This sounds confusing, and it is a very different approach but I urge you all to think and take care of one thing, altitude. You will be riding from 10,000ft upwards and your body is not a machine, it’s a human. Take your time, stay well rested and hydrated and allow yourself to adjust to the thin air and enjoy the fact that you might get a few surprises come
race day.

Of course this format is not something we will role out to other venues but unless we made some dramatic changes, Crested Butte would either be a very short race consisting of only 4 stages or to have you practice everything would mean the event would have to last 7 days, something none of us can afford either financially or in terms of time.

Adventure, variety and the occasional curve-ball in event format are all part of the EWS and something we are proud of. We hope you all have a great time in the iconic Crested Butte with Big Mountain Enduro as our hosts. I personally am very excited to learn, experience and see how the next round will unfold.

As always, we are open to feedback and although we may not react to every piece of advice, we do listen to it all and take it on board. Following Crested Butte, I will host a riders meeting in Whistler to listen to all of your thoughts regarding training and event format ahead of the 2016 season. Details of a time and a place will follow soon.

Kind regards,

- Chris Ball"


7/24/2015 5:31 PM
Edited Date/Time: 7/24/2015 9:14 PM

One thing that's quite odd is that on the "official practice day" you can't even ride all of the stages. Where's the sense in that? Vital reached out to the organizer for comment.

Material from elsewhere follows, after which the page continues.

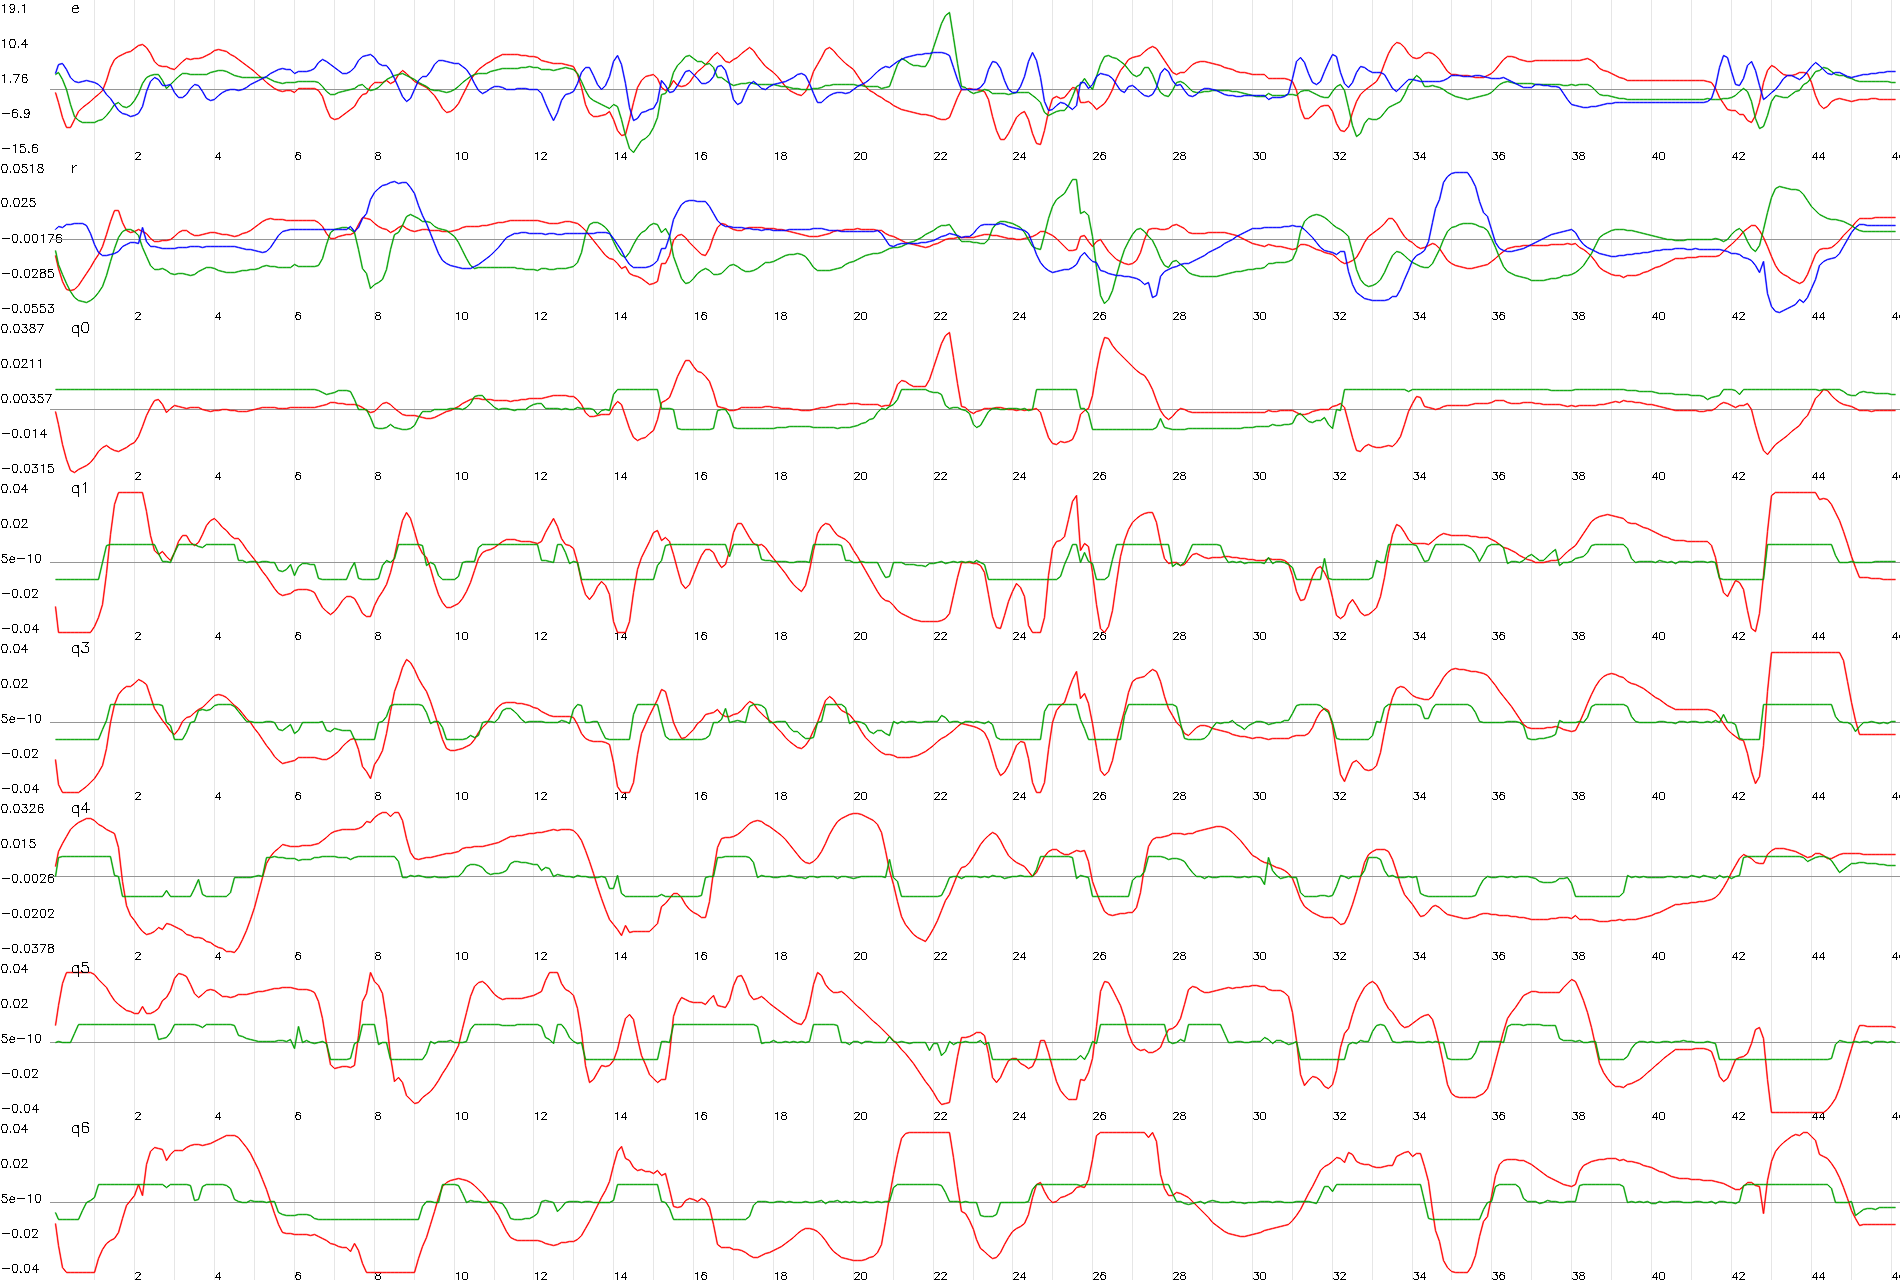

Meanwhile, several riders are already in Crested Butte six days early getting used to the area and (a reasonable person would assume) trails they anticipate being in the race. As Chris Ball mentioned above this is impossible to police as the trails are open to the public. In theory only the organizers know what trails will be included.

Then again, what's a Pro rider to do between events? Seems like riding in the next race area would be a wise move, as would showing up a few days before the event, even if you're a working class MTB hero.





7/24/2015 7:11 PM

That's if. I'm quitting my job on Monday so I can get adequate practice in. Only reasonable thing to do.


7/25/2015 12:56 AM

hmm. it is a sticky topic. Justin Leov raised it last week ( but he forgot he lives in Finale Ligure and most likely has the advantage for the last event, eh?).

There are two solutions:
1) cut new trails for each race so that no one has ridden them and the new trails can be controlled so easier to disqualify someone
2) shut down resorts two weeks ahead of the race so even the pro's can't get there ahead of time for that 1 week extra riding time

It does suck though since I know with a few more runs, my lines would be better dialed and I would not have to say while riding "fickeneh, shoulda hit it the other way....".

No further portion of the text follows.